Norton Rose Fulbright’s senior knowledge lawyer Andrew Sheftel explains why
The Attorney General and the Advocate General for Scotland are seeking a declaration from the Supreme Court as to whether the Scottish parliament’s UK Withdrawal from the European Union (Legal Continuity) (Scotland) Bill is within the competence of the devolved administration.
The issue arose in response to the publication of the European Union (Withdrawal) Bill in July of last year. The Bill’s starting point was that post-Brexit, the devolved administrations cannot legislate to amend retained EU-derived laws, unless the laws in question would have been within the competence of the devolved administration prior to the UK’s departure from the EU. The Bill proposed a number of consequential amendments to existing devolution legislation to reflect this position.
However, there was criticism from the devolved administrations that the EU (Withdrawal) Bill, as drafted, did not in fact return powers within areas of devolved competencies from the EU to them. Following the failure by the UK government and the Scottish parliament to reach an agreement as to the wording of the EU (Withdrawal) Bill in relation to devolution issues, the Scottish parliament introduced the legislation which is now under challenge.
It should be noted that the UK government initially sought the same declaration from the Supreme Court in relation to the Welsh Assembly’s corresponding law derived from the European Union (Wales) Bill. However, agreement was subsequently reached between the UK government and the Welsh Assembly, which reassured the Assembly that areas currently devolved will remain devolved after Brexit. Accordingly, the Welsh legislation is no longer challenged by the UK government and has since passed into law.

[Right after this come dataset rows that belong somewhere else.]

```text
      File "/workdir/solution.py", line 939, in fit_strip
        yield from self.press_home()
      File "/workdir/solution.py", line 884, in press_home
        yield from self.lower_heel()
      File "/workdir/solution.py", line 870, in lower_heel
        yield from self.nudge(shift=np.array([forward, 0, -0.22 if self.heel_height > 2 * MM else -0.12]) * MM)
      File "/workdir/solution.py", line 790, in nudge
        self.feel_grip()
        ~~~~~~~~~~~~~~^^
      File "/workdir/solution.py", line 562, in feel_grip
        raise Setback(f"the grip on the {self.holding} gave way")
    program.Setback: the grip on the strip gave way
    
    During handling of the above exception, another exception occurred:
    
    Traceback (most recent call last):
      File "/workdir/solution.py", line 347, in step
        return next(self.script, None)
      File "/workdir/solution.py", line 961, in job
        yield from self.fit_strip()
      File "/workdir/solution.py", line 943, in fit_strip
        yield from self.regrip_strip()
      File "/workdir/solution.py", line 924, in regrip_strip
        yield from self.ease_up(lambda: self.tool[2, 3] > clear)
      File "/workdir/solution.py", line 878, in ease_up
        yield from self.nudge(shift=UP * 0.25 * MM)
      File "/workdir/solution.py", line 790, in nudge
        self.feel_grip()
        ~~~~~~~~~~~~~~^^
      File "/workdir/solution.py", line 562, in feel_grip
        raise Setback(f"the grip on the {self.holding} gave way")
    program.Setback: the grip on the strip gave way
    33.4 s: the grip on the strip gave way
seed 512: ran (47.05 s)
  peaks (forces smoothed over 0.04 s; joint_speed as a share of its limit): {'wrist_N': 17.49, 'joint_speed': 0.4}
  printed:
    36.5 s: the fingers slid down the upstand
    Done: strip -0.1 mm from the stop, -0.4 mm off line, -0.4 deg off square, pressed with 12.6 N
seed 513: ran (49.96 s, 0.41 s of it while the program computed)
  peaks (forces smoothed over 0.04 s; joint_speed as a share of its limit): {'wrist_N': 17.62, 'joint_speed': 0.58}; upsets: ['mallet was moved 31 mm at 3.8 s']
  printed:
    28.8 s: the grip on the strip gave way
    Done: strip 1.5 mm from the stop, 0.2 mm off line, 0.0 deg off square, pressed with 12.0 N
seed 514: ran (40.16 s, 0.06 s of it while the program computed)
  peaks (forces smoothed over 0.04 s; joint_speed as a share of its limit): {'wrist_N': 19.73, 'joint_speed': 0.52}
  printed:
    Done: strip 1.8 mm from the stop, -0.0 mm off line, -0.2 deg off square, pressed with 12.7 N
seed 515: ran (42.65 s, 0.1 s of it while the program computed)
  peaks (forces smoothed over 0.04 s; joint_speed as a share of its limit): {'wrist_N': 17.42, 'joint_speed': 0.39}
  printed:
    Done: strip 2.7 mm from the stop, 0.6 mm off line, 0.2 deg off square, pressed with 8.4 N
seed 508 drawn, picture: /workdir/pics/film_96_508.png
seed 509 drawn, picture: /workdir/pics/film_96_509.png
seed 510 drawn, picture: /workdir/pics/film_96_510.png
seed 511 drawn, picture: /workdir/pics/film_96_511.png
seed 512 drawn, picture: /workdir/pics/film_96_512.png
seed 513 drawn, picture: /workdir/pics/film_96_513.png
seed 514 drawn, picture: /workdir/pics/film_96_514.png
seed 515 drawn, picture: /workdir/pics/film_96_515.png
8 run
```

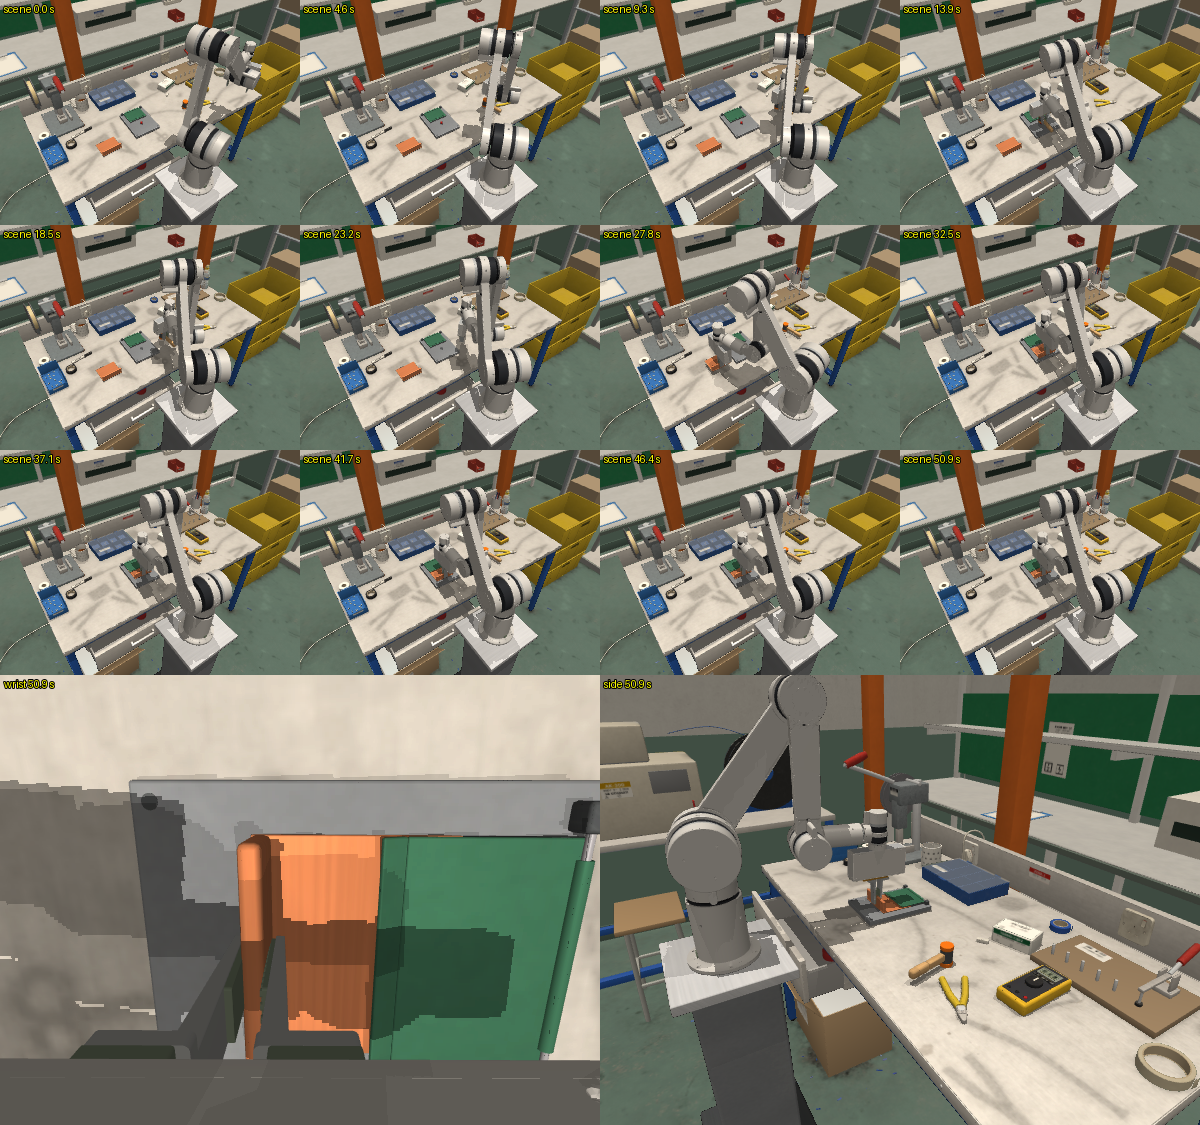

Returning to the Scottish Continuity Bill, according to the executive summary published by the Scottish parliament, “The [Scottish] Bill has been introduced following disagreement between the UK and Scottish governments over the content of the European Union (Withdrawal) Bill (EUWB)… in the event that the Scottish parliament does not give consent to the EUWB, it is possible the UK government may wish to remove the devolution related clauses from the Bill or, alternatively, may proceed with the EUWB without consent. If the UK government chose to remove the devolution related clauses, it could leave Scots law unprepared for the UK’s departure from the EU. In order to address that eventuality, the Scottish government has chosen to introduce the UK Withdrawal from the European Union (Legal Continuity) (Scotland) Bill.”
The Scottish Continuity Bill seeks to pre-empt problems in the continued functioning of laws in Scotland following Brexit. By way of example, according to the Scottish parliament’s executive summary, “The purpose of the [Legal Continuity] Bill is to ensure that when the UK leaves the European Union, Scots law continues to function seamlessly without any interruptions or gaps”. To achieve this it: “retains in domestic law EU law currently operating in devolved areas; gives the Scottish ministers the powers needed to ensure that devolved law continues to operate effectively after UK withdrawal; and gives the Scottish ministers the power to, where appropriate, ensure that Scotland’s devolved laws keeps pace after UK withdrawal with developments in EU law.”
To a certain extent, this largely mirrors the EU (Withdrawal) Bill (now the EU (Withdrawal) Act), which is not surprising given that both pieces of legislation are intended to provide continuity of the law on the day the UK leaves the EU. The Scottish government argue that this should mean there is consistency in the way the Scottish devolved and reserved law is dealt with.
However, there are some differences in the approach of the Scottish Continuity Bill and the EU (Withdrawal) Act, which is why the proposed legislation is the subject of challenge by the UK government. For example, section 13 of the Bill provides powers to Scottish ministers to make regulations to ensure that Scots law in devolved areas can continue to maintain consistency with EU law after Brexit, where appropriate. It also gives greater powers to the Scottish ministers than in the EU (Withdrawal) Act, by allowing them to amend retained (devolved) direct EU legislation. Further, section 17 of the Bill provides that the UK government must first obtain the consent of the Scottish ministers before they make, confirm or approve secondary legislation relating to devolved matters which modifies any retained (devolved) EU law.
The European Union (Withdrawal) Act received royal assent on 26 June 2018. Although the UK government agreed amendments on questions of devolution in light of the agreement with the Welsh Assembly, such amendments were not sufficient to prevent the Scottish government’s continued opposition to the Act.
So far as the UK government is concerned, the referral to the Supreme Court is necessary to avoid uncertainty. Accordingly, for the second time since the EU referendum, the Supreme Court will be called upon to consider important questions of constitutional law.
The matter is due to be heard tomorrow (24 July) until 25 July 2018 before a panel of seven justices.